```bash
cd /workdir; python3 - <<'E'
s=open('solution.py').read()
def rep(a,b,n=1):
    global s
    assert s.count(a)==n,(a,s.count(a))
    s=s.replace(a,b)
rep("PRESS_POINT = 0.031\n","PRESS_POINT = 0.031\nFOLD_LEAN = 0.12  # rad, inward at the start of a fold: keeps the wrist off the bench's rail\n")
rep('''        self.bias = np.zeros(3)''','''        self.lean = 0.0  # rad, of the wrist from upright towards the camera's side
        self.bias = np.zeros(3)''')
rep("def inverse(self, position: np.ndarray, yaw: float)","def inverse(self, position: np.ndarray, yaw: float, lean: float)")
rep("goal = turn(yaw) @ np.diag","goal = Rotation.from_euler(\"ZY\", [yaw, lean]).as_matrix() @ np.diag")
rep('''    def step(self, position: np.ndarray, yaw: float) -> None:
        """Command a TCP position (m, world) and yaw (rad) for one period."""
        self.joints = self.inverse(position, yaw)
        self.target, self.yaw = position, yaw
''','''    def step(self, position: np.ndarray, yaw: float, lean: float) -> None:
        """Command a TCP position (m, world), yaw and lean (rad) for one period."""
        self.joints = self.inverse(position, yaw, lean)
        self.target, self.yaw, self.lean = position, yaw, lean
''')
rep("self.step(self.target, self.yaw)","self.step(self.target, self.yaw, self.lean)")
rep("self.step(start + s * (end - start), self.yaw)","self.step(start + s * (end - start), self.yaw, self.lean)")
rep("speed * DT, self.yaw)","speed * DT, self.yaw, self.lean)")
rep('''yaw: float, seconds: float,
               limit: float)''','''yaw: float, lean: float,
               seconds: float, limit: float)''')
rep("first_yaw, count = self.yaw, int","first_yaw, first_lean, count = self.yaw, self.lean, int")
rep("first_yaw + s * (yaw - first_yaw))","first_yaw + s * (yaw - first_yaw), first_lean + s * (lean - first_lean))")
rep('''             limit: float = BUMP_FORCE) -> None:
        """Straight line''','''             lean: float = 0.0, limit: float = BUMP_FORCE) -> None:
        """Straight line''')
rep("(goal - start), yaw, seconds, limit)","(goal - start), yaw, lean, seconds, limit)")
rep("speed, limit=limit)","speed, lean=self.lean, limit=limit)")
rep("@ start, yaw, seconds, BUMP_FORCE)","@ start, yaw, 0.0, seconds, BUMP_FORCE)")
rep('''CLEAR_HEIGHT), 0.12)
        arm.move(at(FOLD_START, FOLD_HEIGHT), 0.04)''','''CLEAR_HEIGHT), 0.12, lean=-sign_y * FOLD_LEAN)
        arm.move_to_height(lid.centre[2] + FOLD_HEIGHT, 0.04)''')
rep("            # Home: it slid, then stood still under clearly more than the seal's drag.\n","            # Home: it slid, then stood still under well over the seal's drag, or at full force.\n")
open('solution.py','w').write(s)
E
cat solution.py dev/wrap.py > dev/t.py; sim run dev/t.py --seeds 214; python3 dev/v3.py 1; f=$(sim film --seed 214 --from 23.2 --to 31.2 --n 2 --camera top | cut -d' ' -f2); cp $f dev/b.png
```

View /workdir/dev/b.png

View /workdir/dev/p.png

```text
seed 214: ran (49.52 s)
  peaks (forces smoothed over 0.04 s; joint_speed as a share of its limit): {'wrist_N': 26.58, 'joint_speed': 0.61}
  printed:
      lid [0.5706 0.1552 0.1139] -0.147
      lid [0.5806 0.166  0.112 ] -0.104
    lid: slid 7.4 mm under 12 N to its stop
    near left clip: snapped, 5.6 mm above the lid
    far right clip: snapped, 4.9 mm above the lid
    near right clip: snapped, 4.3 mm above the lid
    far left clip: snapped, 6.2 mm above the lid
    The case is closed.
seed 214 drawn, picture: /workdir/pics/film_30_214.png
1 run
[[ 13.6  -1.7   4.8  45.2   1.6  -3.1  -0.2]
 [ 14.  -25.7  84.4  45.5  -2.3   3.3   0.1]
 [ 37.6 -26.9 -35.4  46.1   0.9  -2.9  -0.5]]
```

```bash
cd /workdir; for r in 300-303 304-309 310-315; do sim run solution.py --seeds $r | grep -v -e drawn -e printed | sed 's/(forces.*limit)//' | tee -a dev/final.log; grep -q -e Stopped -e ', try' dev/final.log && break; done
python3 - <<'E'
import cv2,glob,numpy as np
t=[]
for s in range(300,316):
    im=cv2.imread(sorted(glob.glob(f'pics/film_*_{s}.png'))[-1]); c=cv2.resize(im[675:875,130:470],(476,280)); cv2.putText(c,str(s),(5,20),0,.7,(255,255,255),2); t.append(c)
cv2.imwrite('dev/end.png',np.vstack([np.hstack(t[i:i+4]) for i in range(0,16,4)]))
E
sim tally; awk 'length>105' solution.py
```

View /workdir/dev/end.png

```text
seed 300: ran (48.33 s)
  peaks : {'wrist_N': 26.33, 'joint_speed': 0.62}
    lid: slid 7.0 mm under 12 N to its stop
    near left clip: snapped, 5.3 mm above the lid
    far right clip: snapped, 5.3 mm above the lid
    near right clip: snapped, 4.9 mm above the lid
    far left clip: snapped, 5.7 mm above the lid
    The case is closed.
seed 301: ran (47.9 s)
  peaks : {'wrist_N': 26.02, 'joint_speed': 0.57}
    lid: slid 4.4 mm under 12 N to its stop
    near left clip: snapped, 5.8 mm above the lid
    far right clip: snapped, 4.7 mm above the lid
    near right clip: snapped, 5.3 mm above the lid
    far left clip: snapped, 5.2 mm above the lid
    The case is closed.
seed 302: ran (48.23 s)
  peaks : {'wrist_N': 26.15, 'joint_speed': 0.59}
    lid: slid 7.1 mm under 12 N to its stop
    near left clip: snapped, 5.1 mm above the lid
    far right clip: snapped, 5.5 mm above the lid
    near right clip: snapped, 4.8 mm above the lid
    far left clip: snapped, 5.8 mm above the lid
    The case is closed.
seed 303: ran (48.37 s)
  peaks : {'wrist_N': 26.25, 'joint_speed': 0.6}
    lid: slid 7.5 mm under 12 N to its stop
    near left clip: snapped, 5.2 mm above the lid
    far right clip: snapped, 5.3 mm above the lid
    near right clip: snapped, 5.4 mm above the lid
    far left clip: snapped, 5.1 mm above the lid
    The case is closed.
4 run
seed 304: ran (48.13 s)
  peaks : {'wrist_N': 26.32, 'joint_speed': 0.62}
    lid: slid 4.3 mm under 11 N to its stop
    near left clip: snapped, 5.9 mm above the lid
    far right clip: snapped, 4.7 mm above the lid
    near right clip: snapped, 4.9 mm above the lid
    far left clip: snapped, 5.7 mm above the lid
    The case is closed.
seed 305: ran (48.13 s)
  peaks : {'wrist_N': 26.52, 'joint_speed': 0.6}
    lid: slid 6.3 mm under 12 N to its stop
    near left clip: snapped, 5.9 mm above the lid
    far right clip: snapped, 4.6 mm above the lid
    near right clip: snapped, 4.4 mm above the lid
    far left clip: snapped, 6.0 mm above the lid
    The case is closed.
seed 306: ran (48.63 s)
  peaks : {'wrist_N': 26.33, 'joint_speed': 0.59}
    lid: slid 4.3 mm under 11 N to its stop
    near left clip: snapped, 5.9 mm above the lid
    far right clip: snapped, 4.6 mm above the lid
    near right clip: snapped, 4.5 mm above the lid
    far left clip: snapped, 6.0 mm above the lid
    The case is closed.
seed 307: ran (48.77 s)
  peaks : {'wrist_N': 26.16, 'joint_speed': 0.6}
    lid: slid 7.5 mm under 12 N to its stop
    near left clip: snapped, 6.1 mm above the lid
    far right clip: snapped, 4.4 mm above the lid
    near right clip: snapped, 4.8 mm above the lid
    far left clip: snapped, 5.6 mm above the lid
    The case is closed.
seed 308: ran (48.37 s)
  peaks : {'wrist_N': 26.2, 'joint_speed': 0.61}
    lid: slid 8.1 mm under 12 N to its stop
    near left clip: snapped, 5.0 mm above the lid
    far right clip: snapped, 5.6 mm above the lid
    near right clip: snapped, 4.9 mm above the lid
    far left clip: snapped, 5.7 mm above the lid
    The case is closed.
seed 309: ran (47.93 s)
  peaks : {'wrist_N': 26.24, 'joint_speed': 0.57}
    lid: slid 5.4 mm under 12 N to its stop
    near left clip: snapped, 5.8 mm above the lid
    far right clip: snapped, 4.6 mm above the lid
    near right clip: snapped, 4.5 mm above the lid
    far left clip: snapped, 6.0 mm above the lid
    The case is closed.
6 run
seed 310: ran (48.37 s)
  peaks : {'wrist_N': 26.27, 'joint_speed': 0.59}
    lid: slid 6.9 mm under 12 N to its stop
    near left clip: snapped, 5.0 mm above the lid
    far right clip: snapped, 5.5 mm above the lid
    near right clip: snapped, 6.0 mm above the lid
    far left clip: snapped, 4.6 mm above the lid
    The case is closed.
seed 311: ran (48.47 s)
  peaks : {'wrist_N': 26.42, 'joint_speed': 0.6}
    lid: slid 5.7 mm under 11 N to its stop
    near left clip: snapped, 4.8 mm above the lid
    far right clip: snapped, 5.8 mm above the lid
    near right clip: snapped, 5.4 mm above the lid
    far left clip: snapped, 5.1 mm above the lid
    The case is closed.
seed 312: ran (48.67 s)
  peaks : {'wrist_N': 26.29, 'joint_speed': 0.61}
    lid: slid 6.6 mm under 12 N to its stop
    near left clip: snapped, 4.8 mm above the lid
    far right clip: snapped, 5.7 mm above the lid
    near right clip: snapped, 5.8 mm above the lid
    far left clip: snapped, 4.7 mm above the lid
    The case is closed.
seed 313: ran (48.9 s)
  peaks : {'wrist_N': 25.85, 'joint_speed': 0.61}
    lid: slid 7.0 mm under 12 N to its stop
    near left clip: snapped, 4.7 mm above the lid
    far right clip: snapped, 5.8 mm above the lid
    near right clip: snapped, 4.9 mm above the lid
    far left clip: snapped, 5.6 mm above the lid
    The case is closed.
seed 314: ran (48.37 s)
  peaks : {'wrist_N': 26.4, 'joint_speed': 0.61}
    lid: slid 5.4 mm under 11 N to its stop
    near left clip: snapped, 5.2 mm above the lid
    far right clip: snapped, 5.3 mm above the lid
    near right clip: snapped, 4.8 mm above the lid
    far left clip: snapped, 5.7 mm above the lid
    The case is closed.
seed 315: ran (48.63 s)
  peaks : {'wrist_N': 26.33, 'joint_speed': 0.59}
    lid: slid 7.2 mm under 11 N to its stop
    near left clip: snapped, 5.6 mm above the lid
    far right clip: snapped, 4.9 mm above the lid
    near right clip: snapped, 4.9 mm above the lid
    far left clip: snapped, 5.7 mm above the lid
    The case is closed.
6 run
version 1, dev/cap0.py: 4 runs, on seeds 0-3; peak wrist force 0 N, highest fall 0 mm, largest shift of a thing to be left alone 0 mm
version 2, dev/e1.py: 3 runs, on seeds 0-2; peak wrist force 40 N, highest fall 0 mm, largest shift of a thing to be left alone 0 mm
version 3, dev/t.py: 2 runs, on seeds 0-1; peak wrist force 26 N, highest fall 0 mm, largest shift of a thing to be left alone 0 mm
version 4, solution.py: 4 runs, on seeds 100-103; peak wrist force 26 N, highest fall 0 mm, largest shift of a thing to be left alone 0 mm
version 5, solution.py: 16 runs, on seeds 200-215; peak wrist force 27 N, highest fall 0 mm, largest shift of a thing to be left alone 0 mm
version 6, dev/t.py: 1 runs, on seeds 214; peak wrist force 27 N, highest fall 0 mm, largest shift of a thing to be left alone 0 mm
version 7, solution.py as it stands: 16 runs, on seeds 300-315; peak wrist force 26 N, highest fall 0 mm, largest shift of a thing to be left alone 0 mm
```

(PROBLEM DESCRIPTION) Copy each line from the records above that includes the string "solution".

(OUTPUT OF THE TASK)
s=open('solution.py').read()
open('solution.py','w').write(s)
cat solution.py dev/wrap.py > dev/t.py; sim run dev/t.py --seeds 214; python3 dev/v3.py 1; f=$(sim film --seed 214 --from 23.2 --to 31.2 --n 2 --camera top | cut -d' ' -f2); cp $f dev/b.png
cd /workdir; for r in 300-303 304-309 310-315; do sim run solution.py --seeds $r | grep -v -e drawn -e printed | sed 's/(forces.*limit)//' | tee -a dev/final.log; grep -q -e Stopped -e ', try' dev/final.log && break; done
sim tally; awk 'length>105' solution.py
version 4, solution.py: 4 runs, on seeds 100-103; peak wrist force 26 N, highest fall 0 mm, largest shift of a thing to be left alone 0 mm
version 5, solution.py: 16 runs, on seeds 200-215; peak wrist force 27 N, highest fall 0 mm, largest shift of a thing to be left alone 0 mm
version 7, solution.py as it stands: 16 runs, on seeds 300-315; peak wrist force 26 N, highest fall 0 mm, largest shift of a thing to be left alone 0 mm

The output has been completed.